For NVIDIA specifically, the timeline depends on when NVLink outgrows copper. The NVL72 rack's NVLink 6 runs at bandwidths that copper can handle over short distances. The next generation, connecting multiple NVL72 racks into "mega-racks," will almost certainly require optical interconnects. Whether that's 2027 or 2028 depends on when NVIDIA ships the multi-rack NVLink architecture that Jensen Huang has been hinting at.
NVIDIA's $4 billion investment reshapes the competitive dynamics of the silicon photonics market. Coherent and Lumentum, already the two largest pure-play photonics suppliers for data centers, now have a deep-pocketed strategic investor with a direct line to the largest GPU market on Earth.
Other photonics companies (Marvell, which makes PAM4 DSPs used in transceivers; Broadcom, which makes both ASICs and optical components; Intel, which has a silicon photonics division; and a constellation of startups) now face a market where two of their suppliers have a preferred relationship with their largest customer's largest competitor.

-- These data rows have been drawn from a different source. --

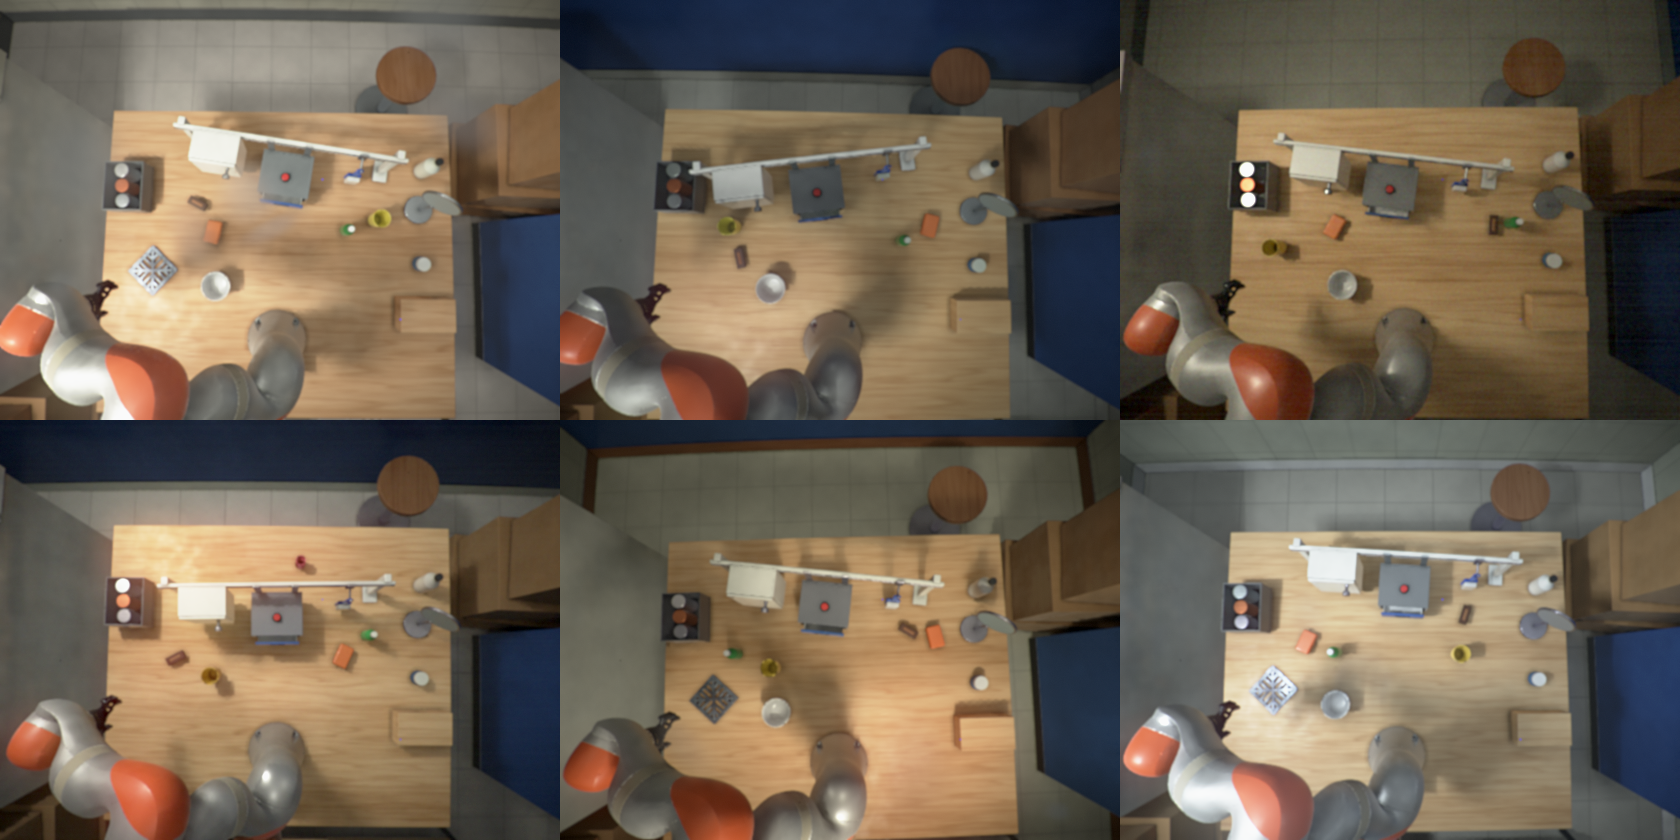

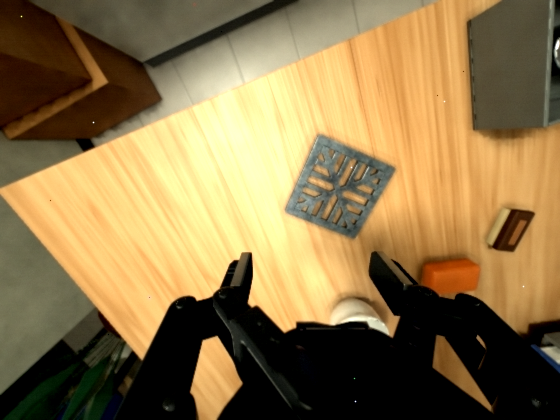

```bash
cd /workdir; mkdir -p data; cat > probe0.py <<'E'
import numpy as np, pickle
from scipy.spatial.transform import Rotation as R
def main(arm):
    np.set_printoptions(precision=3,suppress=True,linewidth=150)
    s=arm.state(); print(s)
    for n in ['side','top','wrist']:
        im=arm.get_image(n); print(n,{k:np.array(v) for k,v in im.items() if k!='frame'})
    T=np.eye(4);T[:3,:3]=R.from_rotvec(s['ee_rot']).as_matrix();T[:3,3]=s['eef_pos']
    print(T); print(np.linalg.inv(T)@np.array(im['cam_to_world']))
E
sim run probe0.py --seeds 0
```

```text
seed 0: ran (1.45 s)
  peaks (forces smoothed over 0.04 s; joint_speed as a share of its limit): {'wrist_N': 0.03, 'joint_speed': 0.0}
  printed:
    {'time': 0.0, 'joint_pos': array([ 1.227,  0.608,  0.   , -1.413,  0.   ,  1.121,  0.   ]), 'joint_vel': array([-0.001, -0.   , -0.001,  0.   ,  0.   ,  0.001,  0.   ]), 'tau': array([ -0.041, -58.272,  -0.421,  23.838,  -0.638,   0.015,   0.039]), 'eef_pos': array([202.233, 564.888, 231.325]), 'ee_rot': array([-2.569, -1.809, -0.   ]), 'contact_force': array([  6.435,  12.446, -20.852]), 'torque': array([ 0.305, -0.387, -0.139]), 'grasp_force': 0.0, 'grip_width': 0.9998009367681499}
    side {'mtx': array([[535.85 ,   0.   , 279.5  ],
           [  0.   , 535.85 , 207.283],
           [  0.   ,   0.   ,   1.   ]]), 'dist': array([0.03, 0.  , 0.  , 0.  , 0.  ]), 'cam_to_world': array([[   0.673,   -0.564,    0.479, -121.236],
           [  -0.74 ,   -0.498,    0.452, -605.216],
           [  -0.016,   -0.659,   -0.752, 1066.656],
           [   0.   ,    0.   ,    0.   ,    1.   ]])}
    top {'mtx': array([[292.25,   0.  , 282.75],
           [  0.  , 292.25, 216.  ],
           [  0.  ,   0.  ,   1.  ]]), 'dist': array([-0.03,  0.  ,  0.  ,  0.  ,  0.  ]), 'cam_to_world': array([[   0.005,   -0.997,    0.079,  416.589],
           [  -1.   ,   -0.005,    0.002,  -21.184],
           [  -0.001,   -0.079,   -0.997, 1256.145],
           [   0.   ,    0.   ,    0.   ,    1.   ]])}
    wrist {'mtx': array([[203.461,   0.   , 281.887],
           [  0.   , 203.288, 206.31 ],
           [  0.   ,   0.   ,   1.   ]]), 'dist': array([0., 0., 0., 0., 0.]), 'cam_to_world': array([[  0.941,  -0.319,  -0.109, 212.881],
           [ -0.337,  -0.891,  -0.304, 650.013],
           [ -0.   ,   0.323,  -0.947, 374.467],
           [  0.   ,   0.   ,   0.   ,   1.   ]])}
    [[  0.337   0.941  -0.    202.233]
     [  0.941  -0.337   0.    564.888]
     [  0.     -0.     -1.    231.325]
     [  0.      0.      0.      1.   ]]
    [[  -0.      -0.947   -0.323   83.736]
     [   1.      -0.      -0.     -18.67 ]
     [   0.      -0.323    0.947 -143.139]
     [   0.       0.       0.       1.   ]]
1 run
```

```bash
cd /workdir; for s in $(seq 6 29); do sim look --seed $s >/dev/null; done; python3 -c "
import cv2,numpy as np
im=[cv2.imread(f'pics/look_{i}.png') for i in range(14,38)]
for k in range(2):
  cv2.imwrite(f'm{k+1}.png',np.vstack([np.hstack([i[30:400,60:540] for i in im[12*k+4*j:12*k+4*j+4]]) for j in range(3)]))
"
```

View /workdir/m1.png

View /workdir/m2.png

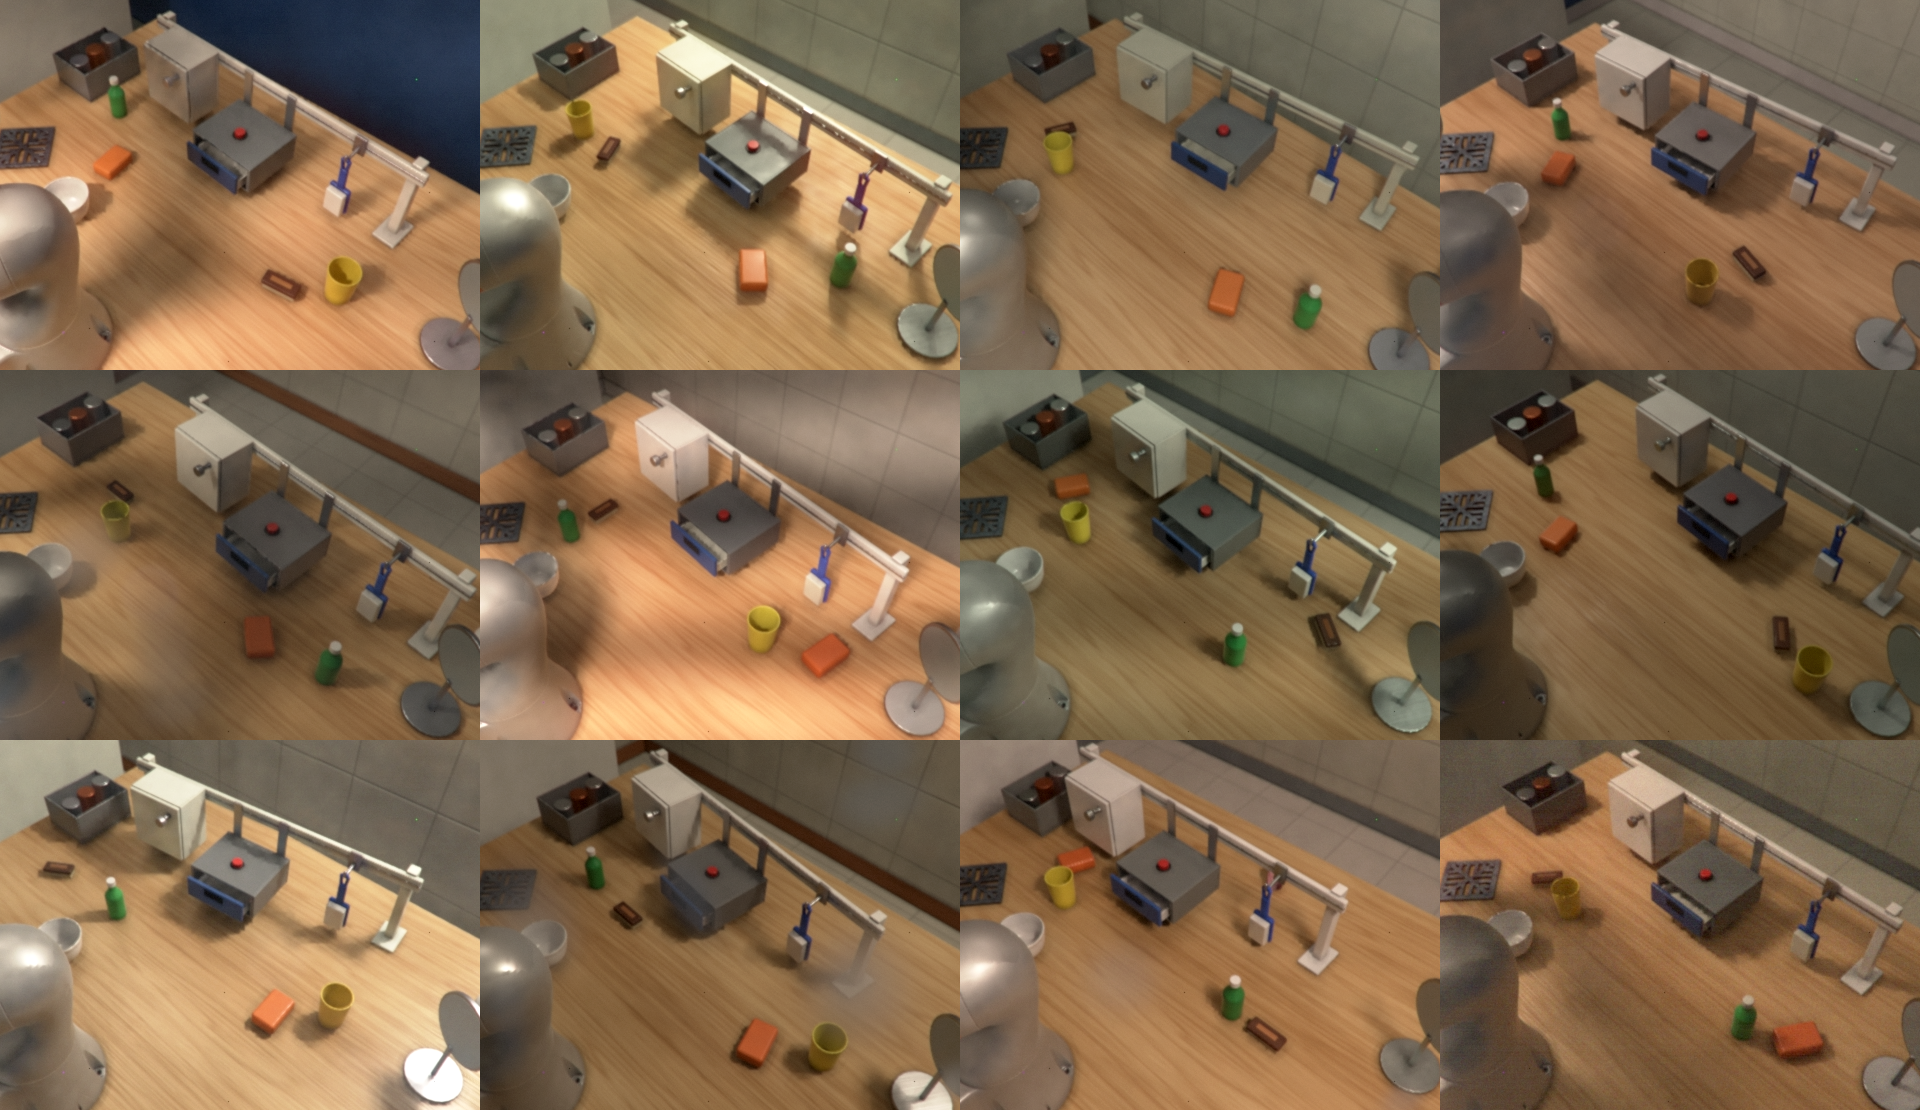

The implications run through the supply chain. An optical transceiver startup trying to sell into hyperscaler data centers now has to compete against suppliers that are partially owned by the company that makes the GPUs the data center exists to run. Not an impossible barrier, but it tilts the field.
For the AI infrastructure buildout broadly, NVIDIA's photonics investments are a positive signal. They accelerate the transition from copper to optical interconnects, which is necessary for AI clusters to continue scaling. The $4 billion also validates the silicon photonics thesis: that photonic components can be manufactured using semiconductor-like processes at semiconductor-like scale, bringing down costs enough for mass deployment.